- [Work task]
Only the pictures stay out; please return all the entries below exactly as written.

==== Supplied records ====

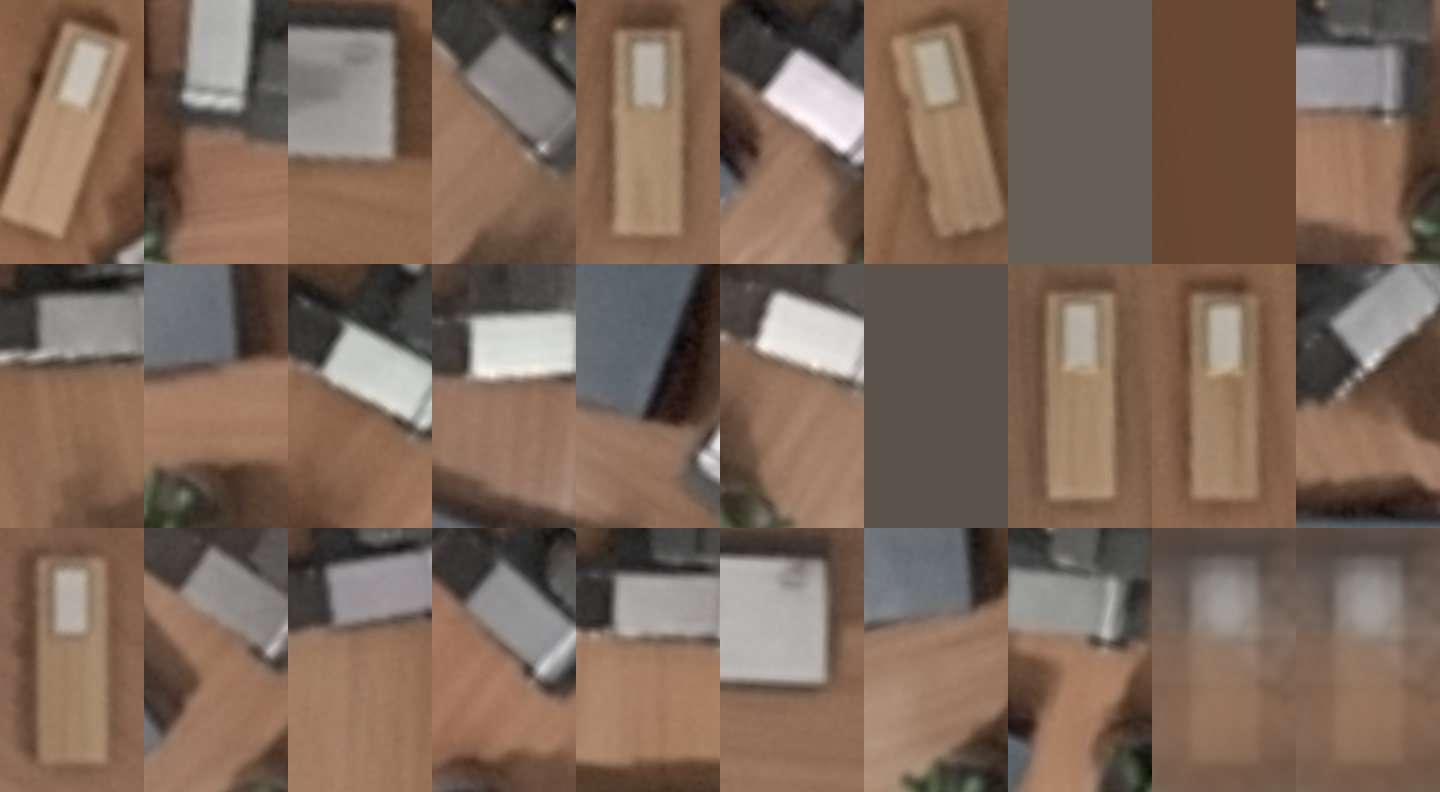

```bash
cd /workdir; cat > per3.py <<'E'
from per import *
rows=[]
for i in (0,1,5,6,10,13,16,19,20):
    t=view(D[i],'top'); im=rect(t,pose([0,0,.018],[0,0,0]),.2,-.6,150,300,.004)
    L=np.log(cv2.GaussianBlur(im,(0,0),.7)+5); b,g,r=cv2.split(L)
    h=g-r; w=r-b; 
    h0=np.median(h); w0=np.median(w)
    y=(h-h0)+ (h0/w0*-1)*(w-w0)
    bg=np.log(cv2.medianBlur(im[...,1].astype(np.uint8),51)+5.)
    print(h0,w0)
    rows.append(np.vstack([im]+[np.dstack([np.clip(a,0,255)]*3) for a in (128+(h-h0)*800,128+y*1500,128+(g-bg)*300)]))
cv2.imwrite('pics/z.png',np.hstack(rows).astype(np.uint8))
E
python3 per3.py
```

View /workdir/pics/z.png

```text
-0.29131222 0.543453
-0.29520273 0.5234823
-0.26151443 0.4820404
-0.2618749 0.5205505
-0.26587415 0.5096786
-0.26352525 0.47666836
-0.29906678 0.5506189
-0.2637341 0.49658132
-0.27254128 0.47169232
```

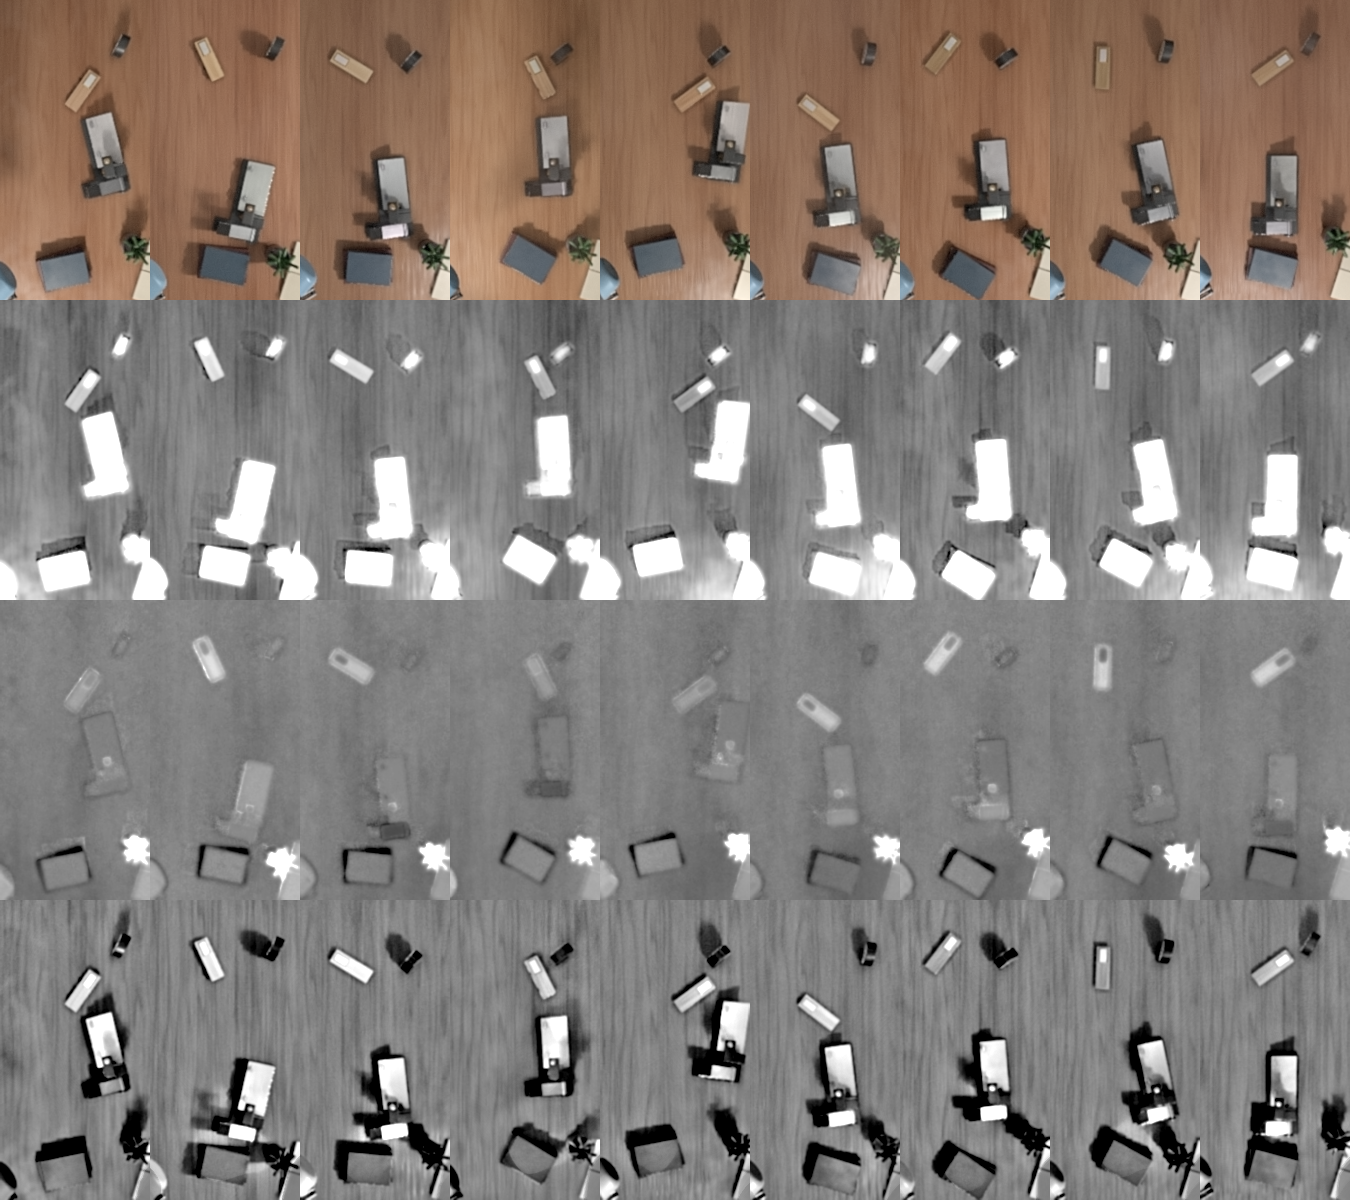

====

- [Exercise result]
```bash
cd /workdir; cat > per3.py <<'E'
from per import *
rows=[]
for i in (0,1,5,6,10,13,16,19,20):
    t=view(D[i],'top'); im=rect(t,pose([0,0,.018],[0,0,0]),.2,-.6,150,300,.004)
    L=np.log(cv2.GaussianBlur(im,(0,0),.7)+5); b,g,r=cv2.split(L)
    h=g-r; w=r-b; 
    h0=np.median(h); w0=np.median(w)
    y=(h-h0)+ (h0/w0*-1)*(w-w0)
    bg=np.log(cv2.medianBlur(im[...,1].astype(np.uint8),51)+5.)
    print(h0,w0)
    rows.append(np.vstack([im]+[np.dstack([np.clip(a,0,255)]*3) for a in (128+(h-h0)*800,128+y*1500,128+(g-bg)*300)]))
cv2.imwrite('pics/z.png',np.hstack(rows).astype(np.uint8))
E
python3 per3.py
```

View /workdir/pics/z.png

```text
-0.29131222 0.543453
-0.29520273 0.5234823
-0.26151443 0.4820404
-0.2618749 0.5205505
-0.26587415 0.5096786
-0.26352525 0.47666836
-0.29906678 0.5506189
-0.2637341 0.49658132
-0.27254128 0.47169232
```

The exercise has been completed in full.